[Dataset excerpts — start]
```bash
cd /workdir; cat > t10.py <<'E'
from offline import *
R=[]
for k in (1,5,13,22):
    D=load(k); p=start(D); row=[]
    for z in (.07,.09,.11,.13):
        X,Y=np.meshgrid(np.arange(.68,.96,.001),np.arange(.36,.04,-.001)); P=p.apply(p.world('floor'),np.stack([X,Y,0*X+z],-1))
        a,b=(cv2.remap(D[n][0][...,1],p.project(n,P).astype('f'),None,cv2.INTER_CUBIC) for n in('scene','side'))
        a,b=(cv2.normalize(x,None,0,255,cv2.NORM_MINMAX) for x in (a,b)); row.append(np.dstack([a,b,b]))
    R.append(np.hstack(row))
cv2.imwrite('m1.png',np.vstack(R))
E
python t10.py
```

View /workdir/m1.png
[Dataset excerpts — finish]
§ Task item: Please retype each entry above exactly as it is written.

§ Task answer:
```bash
cd /workdir; cat > t10.py <<'E'
from offline import *
R=[]
for k in (1,5,13,22):
    D=load(k); p=start(D); row=[]
    for z in (.07,.09,.11,.13):
        X,Y=np.meshgrid(np.arange(.68,.96,.001),np.arange(.36,.04,-.001)); P=p.apply(p.world('floor'),np.stack([X,Y,0*X+z],-1))
        a,b=(cv2.remap(D[n][0][...,1],p.project(n,P).astype('f'),None,cv2.INTER_CUBIC) for n in('scene','side'))
        a,b=(cv2.normalize(x,None,0,255,cv2.NORM_MINMAX) for x in (a,b)); row.append(np.dstack([a,b,b]))
    R.append(np.hstack(row))
cv2.imwrite('m1.png',np.vstack(R))
E
python t10.py
```

View /workdir/m1.png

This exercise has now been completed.